Lo sviluppo e le caratteristiche dell’economia digitale impongono attenzione sia alle forme tradizionali di tassazione dei redditi prodotti dalle multinazionali del web, sia a quelle forme di tassazione diverse, ma sempre legate alla “rete”, che hanno per oggetto non il reddito in sé o un suo surrogato, ma altre manifestazioni di capacità contributiva, altri modi di creare ricchezza.
Una nuova ricchezza
La tradizionale tassazione reddituale o patrimoniale è assolutamente inidonea a intercettare e tassare i redditi prodotti dalle digital enterprises.

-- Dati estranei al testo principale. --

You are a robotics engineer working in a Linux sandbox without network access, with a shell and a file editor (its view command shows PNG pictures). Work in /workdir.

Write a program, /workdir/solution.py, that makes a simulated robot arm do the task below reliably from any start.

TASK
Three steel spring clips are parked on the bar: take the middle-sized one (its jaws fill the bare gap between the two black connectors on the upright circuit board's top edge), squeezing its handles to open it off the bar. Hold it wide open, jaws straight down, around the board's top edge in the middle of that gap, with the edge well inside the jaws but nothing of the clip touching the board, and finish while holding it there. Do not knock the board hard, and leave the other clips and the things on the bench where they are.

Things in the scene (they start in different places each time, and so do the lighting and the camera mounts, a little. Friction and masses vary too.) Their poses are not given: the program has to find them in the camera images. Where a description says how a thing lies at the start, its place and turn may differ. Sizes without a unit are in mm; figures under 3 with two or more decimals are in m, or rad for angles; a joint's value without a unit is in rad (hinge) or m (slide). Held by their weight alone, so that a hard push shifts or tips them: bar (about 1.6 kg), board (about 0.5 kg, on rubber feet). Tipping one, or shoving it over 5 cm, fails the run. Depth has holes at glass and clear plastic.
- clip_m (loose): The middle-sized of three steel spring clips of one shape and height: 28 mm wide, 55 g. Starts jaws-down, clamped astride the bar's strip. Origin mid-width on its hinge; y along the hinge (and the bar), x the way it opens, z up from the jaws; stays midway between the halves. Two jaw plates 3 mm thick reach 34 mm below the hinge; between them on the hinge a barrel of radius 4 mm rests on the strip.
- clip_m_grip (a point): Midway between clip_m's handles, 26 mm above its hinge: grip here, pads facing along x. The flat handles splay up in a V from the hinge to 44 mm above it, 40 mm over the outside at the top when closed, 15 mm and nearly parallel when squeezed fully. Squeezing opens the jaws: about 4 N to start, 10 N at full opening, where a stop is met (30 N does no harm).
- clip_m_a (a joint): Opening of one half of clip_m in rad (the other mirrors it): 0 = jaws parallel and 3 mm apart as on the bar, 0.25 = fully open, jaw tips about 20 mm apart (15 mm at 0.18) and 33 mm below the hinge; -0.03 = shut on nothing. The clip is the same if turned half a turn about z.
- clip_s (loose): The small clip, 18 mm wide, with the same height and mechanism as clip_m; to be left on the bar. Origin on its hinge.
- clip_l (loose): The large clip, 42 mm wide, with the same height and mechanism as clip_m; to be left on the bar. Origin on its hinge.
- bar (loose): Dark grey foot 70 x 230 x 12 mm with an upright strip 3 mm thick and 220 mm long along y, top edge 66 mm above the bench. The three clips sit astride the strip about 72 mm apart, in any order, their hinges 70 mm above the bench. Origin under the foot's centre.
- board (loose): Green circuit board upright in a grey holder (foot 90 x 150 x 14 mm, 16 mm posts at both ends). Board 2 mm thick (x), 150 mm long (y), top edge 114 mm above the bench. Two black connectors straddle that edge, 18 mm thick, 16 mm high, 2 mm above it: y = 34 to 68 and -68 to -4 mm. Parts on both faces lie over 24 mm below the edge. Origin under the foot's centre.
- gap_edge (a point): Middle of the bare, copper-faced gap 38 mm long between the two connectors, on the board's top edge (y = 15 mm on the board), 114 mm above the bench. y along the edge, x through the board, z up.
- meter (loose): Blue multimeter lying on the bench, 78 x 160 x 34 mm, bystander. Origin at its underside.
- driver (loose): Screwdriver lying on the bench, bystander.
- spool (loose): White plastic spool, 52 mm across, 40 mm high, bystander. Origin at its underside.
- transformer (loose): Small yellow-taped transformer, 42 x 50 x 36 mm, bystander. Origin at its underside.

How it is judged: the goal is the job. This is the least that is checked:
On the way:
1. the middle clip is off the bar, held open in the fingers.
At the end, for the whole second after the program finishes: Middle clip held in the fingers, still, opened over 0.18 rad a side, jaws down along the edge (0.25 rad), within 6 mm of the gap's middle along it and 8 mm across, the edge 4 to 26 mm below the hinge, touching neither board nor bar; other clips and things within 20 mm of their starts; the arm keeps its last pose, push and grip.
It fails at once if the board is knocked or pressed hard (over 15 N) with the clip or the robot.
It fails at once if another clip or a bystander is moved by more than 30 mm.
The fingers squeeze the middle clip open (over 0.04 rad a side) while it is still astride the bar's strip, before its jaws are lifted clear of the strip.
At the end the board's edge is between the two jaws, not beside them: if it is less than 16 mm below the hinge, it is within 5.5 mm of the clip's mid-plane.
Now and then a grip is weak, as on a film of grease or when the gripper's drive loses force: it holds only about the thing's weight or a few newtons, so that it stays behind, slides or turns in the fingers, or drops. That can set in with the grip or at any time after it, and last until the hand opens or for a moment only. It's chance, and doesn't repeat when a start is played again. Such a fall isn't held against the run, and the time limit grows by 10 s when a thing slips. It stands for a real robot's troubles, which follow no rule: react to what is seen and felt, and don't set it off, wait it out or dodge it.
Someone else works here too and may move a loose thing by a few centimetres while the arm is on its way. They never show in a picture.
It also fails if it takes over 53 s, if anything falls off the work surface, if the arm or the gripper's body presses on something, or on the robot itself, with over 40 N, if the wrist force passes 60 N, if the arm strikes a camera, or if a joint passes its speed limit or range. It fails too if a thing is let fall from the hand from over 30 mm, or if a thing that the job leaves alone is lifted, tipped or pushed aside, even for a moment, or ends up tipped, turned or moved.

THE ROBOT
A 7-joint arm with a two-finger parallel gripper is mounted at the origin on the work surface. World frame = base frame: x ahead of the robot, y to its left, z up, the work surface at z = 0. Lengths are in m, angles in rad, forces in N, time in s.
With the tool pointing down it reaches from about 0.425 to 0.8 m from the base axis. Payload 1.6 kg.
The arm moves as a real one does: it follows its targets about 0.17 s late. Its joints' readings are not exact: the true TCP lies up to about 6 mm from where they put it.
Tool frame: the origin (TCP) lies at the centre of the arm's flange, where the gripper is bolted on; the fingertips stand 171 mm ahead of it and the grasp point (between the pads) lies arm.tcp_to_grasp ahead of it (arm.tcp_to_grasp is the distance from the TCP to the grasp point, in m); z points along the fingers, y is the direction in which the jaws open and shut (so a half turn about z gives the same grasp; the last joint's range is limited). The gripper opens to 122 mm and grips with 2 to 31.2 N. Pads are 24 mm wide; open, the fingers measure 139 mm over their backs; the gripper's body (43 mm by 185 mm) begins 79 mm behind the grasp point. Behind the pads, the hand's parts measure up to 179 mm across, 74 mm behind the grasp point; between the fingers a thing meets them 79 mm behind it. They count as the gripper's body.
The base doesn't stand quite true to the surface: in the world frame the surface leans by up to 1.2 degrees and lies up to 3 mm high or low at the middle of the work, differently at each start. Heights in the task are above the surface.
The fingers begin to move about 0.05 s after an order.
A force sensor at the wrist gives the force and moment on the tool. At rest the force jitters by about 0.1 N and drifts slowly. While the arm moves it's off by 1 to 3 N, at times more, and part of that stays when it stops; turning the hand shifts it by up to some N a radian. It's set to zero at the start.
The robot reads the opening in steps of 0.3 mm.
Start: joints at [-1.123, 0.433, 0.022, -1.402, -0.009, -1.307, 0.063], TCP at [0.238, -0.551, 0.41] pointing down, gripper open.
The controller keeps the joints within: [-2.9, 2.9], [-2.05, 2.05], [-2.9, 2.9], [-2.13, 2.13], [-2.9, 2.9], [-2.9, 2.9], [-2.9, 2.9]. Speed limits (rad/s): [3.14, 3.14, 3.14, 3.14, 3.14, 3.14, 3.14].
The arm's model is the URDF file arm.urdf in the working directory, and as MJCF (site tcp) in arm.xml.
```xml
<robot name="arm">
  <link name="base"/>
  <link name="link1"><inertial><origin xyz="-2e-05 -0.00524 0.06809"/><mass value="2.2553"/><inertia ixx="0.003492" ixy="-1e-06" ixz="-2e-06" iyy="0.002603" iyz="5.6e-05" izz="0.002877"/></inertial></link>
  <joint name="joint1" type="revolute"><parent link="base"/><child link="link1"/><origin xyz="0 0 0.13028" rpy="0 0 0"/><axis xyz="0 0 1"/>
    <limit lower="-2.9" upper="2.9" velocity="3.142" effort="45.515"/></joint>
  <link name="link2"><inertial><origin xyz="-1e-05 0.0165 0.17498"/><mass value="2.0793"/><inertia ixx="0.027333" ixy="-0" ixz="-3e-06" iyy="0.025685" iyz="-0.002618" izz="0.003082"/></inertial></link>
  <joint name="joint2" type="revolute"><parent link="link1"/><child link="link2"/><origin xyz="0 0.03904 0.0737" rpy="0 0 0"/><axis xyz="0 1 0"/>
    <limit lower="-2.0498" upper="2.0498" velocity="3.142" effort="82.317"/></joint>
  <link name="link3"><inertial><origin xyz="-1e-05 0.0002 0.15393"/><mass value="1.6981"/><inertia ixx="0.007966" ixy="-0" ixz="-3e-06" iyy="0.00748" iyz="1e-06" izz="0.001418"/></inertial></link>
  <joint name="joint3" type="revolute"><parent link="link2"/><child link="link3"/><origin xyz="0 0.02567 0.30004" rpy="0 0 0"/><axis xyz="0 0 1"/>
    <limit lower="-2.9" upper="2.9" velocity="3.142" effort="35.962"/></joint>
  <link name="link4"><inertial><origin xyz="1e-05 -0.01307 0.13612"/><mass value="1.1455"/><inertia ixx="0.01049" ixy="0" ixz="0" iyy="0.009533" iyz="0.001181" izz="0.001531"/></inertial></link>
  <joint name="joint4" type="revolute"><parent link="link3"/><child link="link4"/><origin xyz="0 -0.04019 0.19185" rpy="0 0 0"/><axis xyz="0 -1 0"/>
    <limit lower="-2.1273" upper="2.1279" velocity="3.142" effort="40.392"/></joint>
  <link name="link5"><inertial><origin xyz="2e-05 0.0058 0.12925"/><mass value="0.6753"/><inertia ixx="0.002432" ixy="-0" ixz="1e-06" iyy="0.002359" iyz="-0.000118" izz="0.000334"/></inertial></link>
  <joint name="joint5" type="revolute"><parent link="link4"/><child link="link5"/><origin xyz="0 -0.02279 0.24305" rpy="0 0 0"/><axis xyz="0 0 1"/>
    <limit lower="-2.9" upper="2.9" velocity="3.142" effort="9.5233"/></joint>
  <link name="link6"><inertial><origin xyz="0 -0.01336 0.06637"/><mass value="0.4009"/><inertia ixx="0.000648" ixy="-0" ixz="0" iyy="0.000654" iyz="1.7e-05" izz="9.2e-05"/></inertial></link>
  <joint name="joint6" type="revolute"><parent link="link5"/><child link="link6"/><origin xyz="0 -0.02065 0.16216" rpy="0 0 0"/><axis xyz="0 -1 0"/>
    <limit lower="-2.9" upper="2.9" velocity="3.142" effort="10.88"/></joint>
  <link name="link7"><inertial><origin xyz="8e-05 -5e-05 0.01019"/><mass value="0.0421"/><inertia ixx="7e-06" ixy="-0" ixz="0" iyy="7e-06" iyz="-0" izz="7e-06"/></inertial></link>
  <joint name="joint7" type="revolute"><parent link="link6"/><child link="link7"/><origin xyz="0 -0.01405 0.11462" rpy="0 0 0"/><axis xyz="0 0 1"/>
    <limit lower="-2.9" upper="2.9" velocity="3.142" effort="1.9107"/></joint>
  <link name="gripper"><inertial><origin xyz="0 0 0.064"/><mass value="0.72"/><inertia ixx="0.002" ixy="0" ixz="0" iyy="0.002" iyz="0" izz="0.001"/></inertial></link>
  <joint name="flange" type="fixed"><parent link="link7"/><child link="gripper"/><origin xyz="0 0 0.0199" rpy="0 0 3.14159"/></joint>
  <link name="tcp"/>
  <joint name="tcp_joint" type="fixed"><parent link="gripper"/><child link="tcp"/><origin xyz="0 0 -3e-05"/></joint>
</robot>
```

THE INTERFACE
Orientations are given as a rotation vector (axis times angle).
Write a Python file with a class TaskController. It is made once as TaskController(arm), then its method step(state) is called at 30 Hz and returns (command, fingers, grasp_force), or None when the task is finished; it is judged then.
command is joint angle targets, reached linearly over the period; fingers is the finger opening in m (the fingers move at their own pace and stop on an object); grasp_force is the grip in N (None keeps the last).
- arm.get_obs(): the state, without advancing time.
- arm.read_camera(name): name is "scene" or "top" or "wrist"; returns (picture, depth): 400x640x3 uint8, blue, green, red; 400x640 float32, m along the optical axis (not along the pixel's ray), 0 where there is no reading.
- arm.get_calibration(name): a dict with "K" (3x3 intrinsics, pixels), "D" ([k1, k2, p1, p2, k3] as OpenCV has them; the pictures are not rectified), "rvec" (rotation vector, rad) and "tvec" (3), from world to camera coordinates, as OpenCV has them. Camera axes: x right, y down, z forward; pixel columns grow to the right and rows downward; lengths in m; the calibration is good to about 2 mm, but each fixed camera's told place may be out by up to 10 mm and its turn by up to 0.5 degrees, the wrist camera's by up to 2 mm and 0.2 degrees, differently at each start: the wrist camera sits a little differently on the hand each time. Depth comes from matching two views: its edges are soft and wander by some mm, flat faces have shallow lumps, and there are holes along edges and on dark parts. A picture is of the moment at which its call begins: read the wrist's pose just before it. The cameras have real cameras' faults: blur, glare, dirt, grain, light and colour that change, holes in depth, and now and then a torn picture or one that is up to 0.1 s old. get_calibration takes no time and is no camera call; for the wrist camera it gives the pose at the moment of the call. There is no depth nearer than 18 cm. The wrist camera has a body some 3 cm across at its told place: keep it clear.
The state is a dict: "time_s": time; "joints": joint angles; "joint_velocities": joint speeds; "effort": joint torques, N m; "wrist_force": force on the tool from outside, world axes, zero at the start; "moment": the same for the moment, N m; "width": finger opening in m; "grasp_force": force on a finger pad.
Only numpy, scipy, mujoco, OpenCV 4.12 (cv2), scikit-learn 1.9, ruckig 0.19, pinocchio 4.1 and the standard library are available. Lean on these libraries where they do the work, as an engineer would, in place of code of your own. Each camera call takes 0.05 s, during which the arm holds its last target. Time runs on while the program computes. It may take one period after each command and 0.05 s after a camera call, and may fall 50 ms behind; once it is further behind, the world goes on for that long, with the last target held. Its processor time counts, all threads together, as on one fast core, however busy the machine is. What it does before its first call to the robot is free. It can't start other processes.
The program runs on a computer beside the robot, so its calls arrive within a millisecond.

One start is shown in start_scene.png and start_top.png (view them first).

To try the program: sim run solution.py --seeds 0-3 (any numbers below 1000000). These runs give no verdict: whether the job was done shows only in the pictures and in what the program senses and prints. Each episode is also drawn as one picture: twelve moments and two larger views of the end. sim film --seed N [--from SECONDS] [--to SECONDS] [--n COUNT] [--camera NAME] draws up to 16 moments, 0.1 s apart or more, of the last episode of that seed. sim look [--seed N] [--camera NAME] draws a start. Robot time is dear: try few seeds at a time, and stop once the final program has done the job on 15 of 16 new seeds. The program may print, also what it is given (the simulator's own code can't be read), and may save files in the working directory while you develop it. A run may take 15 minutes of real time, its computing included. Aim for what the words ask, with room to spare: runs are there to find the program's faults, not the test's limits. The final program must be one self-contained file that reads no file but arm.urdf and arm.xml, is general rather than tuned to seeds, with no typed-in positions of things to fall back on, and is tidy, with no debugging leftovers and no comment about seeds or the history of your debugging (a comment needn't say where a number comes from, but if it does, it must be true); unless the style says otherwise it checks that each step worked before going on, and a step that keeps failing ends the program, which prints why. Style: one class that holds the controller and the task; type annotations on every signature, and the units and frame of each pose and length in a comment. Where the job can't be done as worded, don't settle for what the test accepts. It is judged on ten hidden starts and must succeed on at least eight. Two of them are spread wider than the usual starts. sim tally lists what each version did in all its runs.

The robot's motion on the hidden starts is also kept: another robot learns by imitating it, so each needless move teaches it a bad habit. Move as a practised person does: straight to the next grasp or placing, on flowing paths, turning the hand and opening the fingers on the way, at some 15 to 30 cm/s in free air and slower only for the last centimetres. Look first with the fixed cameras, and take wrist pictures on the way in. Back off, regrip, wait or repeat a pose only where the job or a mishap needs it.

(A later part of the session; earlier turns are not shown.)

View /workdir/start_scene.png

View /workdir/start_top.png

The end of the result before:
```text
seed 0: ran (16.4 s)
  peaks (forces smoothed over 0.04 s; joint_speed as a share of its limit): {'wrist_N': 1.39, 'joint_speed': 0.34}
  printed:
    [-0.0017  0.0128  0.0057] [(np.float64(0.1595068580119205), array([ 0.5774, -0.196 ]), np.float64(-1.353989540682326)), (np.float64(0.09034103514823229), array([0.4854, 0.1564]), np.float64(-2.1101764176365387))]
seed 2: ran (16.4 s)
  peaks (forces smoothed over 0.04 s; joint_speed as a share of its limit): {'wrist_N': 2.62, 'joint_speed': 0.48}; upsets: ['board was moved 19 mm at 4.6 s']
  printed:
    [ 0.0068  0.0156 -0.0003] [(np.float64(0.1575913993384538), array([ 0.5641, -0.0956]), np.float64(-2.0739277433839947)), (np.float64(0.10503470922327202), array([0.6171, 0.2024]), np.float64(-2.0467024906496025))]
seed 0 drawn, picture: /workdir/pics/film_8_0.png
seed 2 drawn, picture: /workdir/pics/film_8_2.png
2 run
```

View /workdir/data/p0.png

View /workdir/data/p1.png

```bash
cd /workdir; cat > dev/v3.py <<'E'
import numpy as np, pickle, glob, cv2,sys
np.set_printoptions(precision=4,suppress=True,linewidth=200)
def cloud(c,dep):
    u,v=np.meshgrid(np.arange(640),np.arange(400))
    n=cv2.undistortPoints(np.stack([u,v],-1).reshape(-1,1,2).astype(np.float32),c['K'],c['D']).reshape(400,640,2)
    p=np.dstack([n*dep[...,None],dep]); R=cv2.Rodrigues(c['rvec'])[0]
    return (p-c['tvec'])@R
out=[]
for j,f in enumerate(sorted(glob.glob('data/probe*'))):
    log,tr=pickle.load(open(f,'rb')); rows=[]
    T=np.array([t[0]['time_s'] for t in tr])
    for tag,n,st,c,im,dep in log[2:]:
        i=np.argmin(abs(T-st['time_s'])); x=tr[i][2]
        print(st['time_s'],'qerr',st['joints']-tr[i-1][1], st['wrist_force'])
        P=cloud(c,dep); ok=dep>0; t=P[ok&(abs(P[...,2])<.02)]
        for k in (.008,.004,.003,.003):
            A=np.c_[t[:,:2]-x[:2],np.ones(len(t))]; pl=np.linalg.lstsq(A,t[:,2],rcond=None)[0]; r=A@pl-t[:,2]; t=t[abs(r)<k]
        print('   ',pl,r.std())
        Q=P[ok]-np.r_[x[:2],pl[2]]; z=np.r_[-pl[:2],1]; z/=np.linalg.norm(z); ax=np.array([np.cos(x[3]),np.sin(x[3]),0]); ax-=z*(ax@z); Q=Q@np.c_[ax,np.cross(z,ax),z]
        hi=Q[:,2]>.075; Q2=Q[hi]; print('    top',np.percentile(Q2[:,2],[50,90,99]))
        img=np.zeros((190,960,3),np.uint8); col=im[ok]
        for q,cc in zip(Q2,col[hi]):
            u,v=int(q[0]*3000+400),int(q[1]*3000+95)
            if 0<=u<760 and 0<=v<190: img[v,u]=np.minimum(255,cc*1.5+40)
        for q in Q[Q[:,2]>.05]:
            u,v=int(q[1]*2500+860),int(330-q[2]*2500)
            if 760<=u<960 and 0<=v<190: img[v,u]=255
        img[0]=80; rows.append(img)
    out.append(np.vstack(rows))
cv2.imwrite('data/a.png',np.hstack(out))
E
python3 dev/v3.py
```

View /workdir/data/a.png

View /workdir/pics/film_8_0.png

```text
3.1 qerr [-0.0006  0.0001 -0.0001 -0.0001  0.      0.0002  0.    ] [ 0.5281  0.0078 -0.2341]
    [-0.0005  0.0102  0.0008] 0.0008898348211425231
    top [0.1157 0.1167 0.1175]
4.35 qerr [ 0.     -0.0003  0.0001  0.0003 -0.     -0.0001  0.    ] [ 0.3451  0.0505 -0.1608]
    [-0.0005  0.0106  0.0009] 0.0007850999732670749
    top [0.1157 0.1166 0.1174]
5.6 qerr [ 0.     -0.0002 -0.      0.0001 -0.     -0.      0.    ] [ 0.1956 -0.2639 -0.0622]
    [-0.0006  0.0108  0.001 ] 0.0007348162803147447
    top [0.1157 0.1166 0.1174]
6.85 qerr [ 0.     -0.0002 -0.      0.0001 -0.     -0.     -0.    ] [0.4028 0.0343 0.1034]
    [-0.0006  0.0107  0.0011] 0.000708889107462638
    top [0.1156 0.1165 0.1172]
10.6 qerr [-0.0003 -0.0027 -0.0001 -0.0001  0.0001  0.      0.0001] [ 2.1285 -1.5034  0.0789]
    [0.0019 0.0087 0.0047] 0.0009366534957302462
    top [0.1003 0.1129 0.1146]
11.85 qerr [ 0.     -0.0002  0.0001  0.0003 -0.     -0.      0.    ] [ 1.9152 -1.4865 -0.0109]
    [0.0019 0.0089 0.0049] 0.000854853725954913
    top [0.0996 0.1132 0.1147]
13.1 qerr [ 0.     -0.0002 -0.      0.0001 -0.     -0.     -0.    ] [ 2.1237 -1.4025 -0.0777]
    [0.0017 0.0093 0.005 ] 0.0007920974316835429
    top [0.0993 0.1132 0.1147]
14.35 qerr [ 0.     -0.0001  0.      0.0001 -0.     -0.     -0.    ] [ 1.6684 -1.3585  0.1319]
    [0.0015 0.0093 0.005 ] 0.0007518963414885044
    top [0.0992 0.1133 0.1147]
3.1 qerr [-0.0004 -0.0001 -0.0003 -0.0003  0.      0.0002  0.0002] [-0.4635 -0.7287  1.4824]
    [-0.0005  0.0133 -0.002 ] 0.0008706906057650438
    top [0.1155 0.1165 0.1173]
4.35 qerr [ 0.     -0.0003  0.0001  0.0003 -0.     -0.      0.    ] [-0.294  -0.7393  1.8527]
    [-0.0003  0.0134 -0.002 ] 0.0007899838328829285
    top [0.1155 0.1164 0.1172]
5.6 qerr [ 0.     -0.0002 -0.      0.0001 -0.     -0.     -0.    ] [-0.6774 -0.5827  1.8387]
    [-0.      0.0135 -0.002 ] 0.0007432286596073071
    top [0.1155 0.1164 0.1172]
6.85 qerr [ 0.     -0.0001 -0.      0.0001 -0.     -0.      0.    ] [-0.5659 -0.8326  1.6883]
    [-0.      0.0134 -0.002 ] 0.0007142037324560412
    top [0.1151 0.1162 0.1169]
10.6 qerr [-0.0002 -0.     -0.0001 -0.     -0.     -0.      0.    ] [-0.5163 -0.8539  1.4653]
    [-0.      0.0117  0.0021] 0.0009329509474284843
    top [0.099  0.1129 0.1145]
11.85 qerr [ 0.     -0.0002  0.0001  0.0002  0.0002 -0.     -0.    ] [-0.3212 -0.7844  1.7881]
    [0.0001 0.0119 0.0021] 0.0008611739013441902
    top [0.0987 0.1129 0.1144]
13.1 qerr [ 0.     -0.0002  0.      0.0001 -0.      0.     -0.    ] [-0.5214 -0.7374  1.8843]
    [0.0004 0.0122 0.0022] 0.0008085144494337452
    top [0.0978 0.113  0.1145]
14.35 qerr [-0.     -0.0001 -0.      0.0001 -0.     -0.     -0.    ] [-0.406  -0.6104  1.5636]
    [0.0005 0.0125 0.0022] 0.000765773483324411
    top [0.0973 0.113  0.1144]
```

Ciò dipende da molti fattori, primo tra tutti la difficoltà di controllare, con gli ordinari strumenti di accertamento, le cosiddette transazioni virtuali che si celano dietro la produzione di tali redditi, e cioè transazioni globali, anonime, dematerializzate e (spesso) prive di intermediari. Il settore dell’economia digitale, dominato da grandi multinazionali, è in grado di produrre redditi molto elevati, ma tali redditi difficilmente possono essere assoggettati a tassazione nel Paese della fonte e quando anche ciò accade, lo sono in misura molto ridotta.
Sono quindi maturi i tempi per procedere a una ristrutturazione globale dell’attuale sistema delle imposte societarie e introdurre criteri e istituti nuovi che consentano di attrarre a tassazione le attività svolte nel territorio, ma non imputabili a una stabile organizzazione.
Studiosi e autorità internazionali concordano nel ritenere che le caratteristiche dell’economia digitale richiedono di affrontare il tema della tassazione delle web companies con strumenti, procedure e principi tributari nuovi, possibilmente frutto di accordi intergovernativi. Queste caratteristiche sono state anche individuate in sede Ocse: si va dalla mobilità (riferita sia a beni intangibles sia agli utenti) all’uso massivo di dati; dall’effetto delle interazioni e delle sinergie tra gli utenti alla tendenza a creare monopoli e oligopoli.
È proprio “approfittando” di queste caratteristiche le imprese dell’economia digitale hanno facilmente ridotto il carico fiscale, eroso le basi imponibili e trasferito i profitti nei Paesi a più bassa fiscalità. L’elevatissimo grado di dematerializzazione dell’industria digitale consente a queste società di evitare di avere una taxable presence attraverso una stabile organizzazione.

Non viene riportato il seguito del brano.